Bell and Shakespeare’s ‘good medicine’ in a time of plague

John Bell in “One Man In His Time: John Bell and Shakespeare”. Photo: Brett Boardman.

Theatre/ “One Man in His Time”, Bell Shakespeare. Canberra Theatre till 15 April. Reviewed by SIMONE PENKETHMAN.

JOHN Bell’s one-man show was intended for another time, the year 2020, when the COVID-19 plague forced theatres around the world to close.

In Shakespeare’s own time, periodic waves of bubonic plague closed theatres in London, forcing the bard and his company to hit the road. On April 14, an audience filled Canberra’s Playhouse Theatre to capacity for the first time in more than a year.

The show’s title, “One Man in His Time” refers equally to Shakespeare and to Bell.

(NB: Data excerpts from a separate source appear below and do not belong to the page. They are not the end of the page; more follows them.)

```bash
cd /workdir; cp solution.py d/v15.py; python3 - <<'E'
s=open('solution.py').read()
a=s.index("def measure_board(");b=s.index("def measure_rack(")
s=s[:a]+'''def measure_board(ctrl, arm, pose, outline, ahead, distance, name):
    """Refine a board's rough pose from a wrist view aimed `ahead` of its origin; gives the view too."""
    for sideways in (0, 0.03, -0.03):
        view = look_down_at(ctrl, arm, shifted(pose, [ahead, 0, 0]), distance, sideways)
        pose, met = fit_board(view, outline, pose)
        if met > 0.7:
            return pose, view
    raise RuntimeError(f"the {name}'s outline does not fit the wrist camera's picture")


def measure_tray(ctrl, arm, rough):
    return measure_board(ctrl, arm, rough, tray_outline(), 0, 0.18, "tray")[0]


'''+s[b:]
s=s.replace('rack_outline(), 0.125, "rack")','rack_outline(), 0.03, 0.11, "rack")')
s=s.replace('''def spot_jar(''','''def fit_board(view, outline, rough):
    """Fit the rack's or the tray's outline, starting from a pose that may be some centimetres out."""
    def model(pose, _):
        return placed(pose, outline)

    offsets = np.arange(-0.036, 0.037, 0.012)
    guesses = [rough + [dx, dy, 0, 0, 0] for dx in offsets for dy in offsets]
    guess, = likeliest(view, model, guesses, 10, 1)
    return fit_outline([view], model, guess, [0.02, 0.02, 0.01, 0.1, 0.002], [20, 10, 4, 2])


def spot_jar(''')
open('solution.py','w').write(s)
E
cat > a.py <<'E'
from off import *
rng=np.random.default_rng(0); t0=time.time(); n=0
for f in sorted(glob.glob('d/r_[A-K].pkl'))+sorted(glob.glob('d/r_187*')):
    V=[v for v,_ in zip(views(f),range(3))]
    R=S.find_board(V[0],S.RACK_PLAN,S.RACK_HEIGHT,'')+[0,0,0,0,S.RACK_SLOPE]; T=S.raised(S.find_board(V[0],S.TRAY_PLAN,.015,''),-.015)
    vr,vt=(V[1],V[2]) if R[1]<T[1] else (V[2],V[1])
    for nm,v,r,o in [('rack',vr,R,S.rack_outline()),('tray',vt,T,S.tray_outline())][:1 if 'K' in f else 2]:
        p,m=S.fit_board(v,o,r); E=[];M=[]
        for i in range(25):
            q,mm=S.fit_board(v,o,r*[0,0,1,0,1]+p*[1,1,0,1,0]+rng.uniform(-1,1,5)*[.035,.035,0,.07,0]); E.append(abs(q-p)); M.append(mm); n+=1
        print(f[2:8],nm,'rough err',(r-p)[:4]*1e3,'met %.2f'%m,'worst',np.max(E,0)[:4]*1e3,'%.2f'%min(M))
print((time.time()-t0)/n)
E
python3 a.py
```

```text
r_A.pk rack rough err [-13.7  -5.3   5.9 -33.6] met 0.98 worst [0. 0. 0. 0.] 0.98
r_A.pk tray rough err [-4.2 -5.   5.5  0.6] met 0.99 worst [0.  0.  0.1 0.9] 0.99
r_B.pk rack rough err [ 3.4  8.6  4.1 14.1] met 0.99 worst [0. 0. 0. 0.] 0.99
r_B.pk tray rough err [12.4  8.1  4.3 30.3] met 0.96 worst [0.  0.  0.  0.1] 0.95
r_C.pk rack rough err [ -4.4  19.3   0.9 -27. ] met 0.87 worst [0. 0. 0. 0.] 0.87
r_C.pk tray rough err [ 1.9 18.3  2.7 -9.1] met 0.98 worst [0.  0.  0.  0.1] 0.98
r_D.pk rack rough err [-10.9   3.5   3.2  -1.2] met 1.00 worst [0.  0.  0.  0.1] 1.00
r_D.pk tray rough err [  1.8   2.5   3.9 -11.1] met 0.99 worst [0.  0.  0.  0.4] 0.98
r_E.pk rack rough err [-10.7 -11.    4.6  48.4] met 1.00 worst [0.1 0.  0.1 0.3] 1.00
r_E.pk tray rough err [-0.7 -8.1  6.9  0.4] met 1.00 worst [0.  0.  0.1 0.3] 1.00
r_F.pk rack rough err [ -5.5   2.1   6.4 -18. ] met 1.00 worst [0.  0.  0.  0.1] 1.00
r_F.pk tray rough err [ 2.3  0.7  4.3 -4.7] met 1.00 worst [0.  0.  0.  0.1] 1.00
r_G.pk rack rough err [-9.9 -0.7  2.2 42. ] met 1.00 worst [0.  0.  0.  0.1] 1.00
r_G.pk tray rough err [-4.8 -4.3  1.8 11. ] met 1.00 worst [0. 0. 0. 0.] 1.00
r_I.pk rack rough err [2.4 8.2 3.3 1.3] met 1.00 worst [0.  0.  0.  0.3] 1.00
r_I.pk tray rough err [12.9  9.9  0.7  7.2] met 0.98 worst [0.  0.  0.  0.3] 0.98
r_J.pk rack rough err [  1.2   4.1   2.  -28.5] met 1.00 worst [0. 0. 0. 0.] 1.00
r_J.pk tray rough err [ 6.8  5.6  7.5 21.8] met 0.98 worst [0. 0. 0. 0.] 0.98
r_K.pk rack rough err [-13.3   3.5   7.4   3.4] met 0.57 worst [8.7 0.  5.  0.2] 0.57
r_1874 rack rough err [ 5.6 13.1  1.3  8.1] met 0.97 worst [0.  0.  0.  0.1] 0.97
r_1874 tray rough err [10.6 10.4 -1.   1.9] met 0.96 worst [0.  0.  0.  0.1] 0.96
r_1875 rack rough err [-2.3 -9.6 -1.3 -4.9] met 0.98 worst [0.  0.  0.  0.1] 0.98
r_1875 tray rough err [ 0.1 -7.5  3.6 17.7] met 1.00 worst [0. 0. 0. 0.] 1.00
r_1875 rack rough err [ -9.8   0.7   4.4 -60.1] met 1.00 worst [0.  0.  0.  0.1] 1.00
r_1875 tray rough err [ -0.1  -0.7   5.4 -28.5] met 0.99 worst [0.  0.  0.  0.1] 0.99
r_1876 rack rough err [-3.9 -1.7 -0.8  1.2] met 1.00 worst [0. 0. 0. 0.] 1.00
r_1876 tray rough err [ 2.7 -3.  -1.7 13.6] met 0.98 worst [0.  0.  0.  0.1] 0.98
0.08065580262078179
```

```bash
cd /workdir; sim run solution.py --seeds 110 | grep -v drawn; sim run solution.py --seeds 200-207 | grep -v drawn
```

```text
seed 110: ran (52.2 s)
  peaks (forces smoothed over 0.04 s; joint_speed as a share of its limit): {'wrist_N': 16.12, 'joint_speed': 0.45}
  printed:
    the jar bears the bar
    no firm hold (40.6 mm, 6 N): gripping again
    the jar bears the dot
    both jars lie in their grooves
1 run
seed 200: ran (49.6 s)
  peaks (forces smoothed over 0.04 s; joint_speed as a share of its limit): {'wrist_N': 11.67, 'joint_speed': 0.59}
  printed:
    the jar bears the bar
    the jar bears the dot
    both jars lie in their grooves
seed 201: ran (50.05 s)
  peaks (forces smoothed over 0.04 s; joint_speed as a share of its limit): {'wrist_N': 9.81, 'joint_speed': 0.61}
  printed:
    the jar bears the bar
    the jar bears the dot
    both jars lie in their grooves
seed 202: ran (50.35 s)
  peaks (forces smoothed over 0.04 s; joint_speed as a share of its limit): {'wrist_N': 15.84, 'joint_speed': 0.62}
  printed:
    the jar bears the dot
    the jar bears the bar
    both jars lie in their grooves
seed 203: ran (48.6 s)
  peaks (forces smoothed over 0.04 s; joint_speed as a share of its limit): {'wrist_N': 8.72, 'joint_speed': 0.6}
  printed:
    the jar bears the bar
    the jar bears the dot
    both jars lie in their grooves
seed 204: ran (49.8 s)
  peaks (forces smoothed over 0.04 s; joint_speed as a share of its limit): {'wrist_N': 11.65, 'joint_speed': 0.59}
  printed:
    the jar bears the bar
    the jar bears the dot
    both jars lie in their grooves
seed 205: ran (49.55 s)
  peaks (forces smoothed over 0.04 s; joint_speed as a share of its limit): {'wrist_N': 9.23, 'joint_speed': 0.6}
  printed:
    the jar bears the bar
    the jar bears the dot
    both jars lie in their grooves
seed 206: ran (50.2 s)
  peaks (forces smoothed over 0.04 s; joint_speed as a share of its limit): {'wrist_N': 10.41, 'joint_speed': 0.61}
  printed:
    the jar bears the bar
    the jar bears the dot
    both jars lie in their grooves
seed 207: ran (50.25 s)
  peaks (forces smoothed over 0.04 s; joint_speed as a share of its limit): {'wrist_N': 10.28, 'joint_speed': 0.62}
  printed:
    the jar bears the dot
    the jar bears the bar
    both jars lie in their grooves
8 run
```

John Bell discovered Shakespeare as a high-school student, 65 years ago. His teenage fascination became his life’s work.

In this show, Bell weaves passages from Shakespeare’s plays with his own commentary, in which he spills some of the secrets of theatre and shares insights into the Bard’s seemingly eternal relevance.

Opening with a passage from “A Midsummer Night’s Dream”, Bell remarks on its magical musicality. His own presentation is similar to a musical concert in which an artist carefully selects, explains and presents their greatest hits. Like songs, the passages from Shakespeare’s plays evoke a visceral human response.

Bell attributes the ongoing relevance of Shakespeare to his ability to raise fundamental questions about humanity without neatly suggesting the answers.

Throughout the show, Bell gives voice to Shakespeare’s explorations of power, race, gender and honour, gently and wryly applying them to our own times.

In a famous passage from “As You Like It”, Bell describes the seven stages of man. In the sixth stage, “his big manly voice, turning again toward childish treble, pipes and whistles in his sound”, and at the age of 80, Bell’s voice is still remarkable in its nimble dexterity.

This carefully curated show of two short acts acknowledges the difficulties of the past year and harnesses the power of theatre to remind us all of our humanity.

As the audience filed out into the night, I heard a woman sigh and remark, “That was good medicine”.